Sutton Lake appeared much the same as Hawley Lake, a gem in a wilderness of gloomy swamp. It was about thirty-five kilometres long and over two kilometres across at the widest point, gouged out by a glacier some ten thousand years ago. Our plan was to hug the eastern shore for a distance of five or six kilometres, at which point we would begin our trek overland, commencing the long and laborious process of blazing our way to the headwaters of the river we had come to explore. We made camp that evening on the lake's eastern shore.

Once we had pitched the tent, we still had several hours of daylight, so I suggested to Brent that we head back out to scout the way forward and blaze a trail, which would save us time the next day. Brent agreed.

In the recesses of the forest, the mosquitoes and blackflies were twice as bad as in the open near the lakeshore. Therefore, we gave ourselves an extra dousing of bug spray and pulled our mesh
bug nets over our heads. I tucked mine in beneath my faded brown fedora. As a rule, when confronted with some looming challenge, I always anticipate the worst, which usually allows me to remain unflappable in the face of any difficulty, since it is never as bad as what I had expected. With map and compass, I led the way into the gloom of the moss-draped woods. The ground near the lakeshore was soggy and uneven, but soon the country began rising and we were heading up a sparsely treed slope where a forest fire had burnt through some years before. Charred black spruces and tamaracks dotted the landscape, while juniper bushes and other emergent shrubbery cloaked the ground.
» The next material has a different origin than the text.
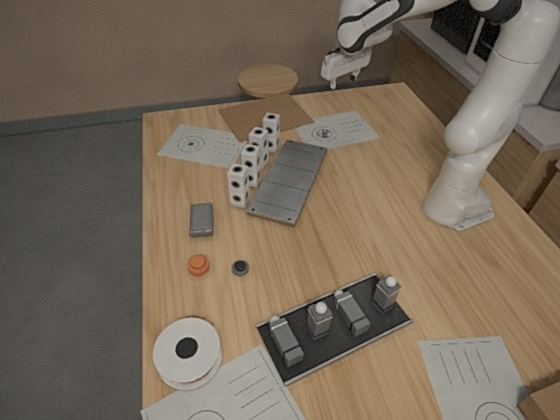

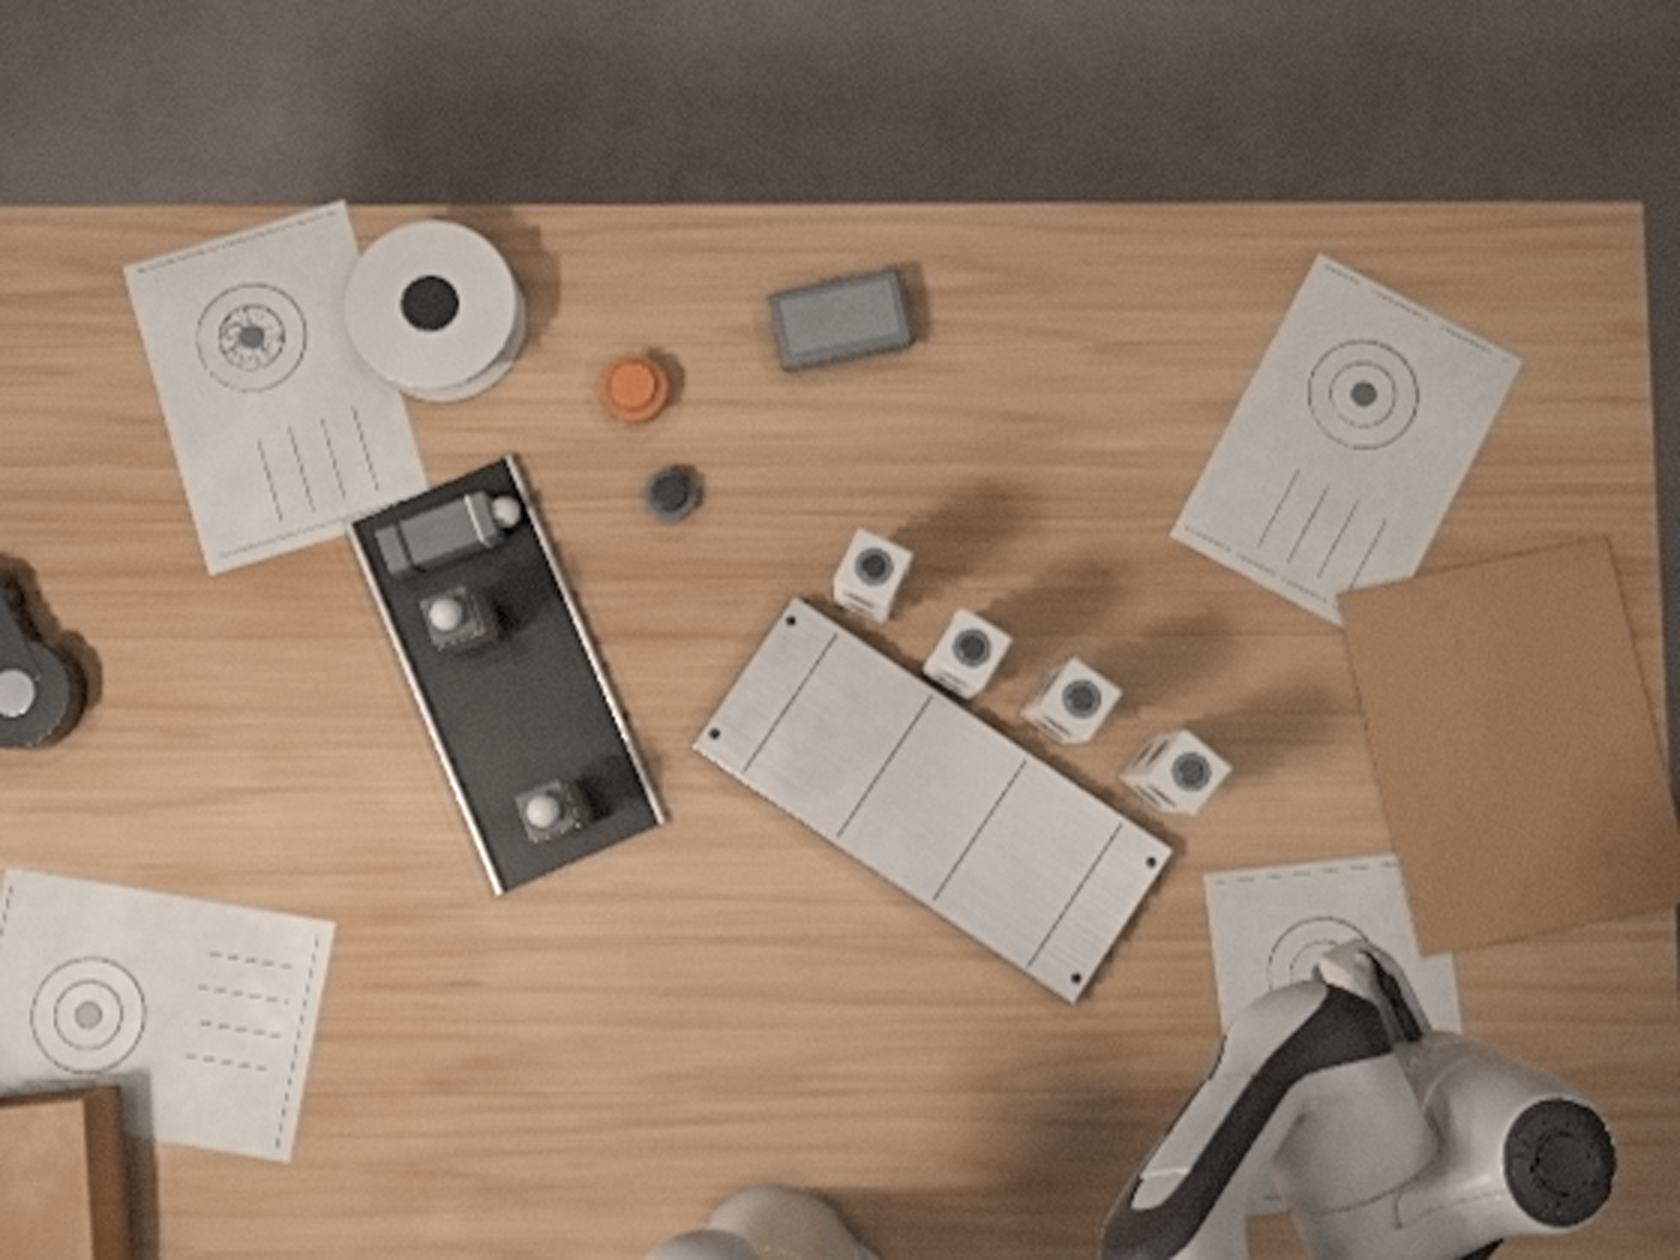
We had to maintain a course due east in order to find the nameless lake we were seeking. Aided by the setting sun, I navigated with my brass surveyor's compass. Meanwhile, Brent followed behind, blazing the straggly trees to mark a crude trail. The blazes were critical for when the time came to undertake the actual portage—the backbreaking labour of carrying our heavy backpacks, food barrels, and finally the canoe through the forest. I knew all too well that when struggling under heavy loads, swarmed by hordes of biting insects, staggering through at turns thick brush and open swamp, battling both physical and mental fatigue, only a few missteps would be sufficient to make us lose our way. For that reason, large blazes were essential.
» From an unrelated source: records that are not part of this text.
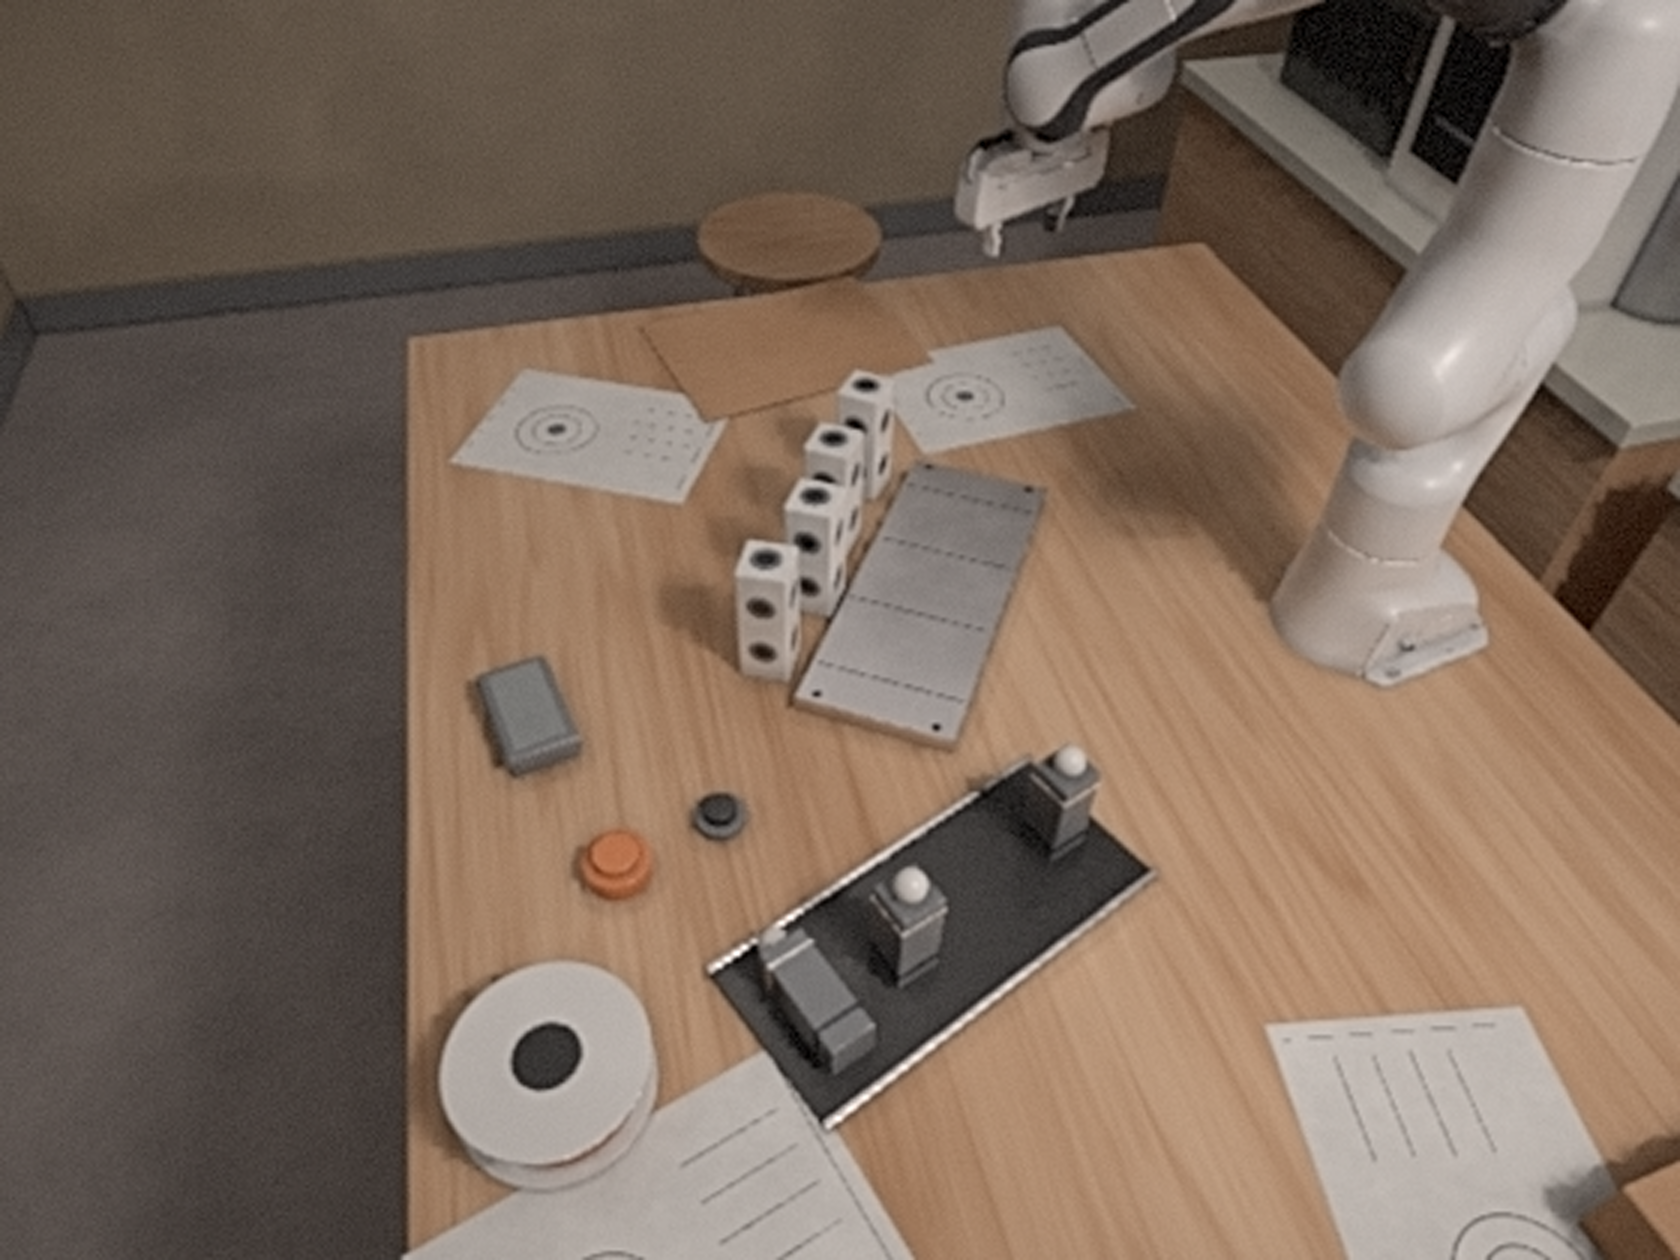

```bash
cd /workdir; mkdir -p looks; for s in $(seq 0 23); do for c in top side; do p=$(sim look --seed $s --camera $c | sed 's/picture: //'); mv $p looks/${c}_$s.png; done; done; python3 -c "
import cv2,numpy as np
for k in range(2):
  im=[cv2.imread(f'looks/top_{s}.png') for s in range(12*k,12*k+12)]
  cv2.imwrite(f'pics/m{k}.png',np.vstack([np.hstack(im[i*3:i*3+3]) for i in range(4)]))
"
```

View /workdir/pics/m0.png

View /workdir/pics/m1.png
“Remember, Brent, blaze the trees front and back. We have to be able to see them from both directions,” I said, wiping sweat from my brow.

As we plunged onward, Brent began to tire—though more from lack of enthusiasm than physical exhaustion. His blaze marks were feeble and indistinct—we would never be able to spot
them. Despite my gentle cautioning that he needed to make them bigger, Brent kept up with his timid hatchet strokes. Reluctantly, I took over with the hatchet, hacking four inch slices of bark off the tamaracks and spruces while still navigating with the compass. Navigating in the monotonous woods demanded considerable concentration, but I found myself having to multitask still further given the low state of Brent's morale. It was essential to keep his spirits high so that he would stay engaged in the journey—to that end, while swatting flies, hacking trees, and orienting with the compass, I kept up a cheerful banter on Brent's favourite subjects, trying to buoy his spirits. For a while it seemed as if we were making fine progress; we were on schedule, and the terrain wasn't as difficult as it had been in the Again River watershed. But as I continued to trudge along, slicing at the trees, I no longer heard Brent behind me. I turned around, and he was nowhere in sight.

“Brent? Where are you?” There was no reply. I retraced my steps and came upon Brent standing statue-like behind a cluster of black spruces, a dumbstruck expression on his face.

“What's wrong?”

Brent snapped out of his reverie and looked at me. “Adam,” he said slowly and with emphasis, “this is totally insane. There is no way in hell we can portage through this.”

I tried to laugh it off. “Of course we can. It's not that difficult. Wes and I have done worse.”

“There is no way we can carry the canoe through this. Just portaging around the gorge was hard enough. Doing this would be
impossible
.”

“Everyone feels like that at the start of any big expedition. It's natural. It takes a while to get used to the routine. Once you
get broken in, you'll find it much easier,” I said, trying to hide my exasperation.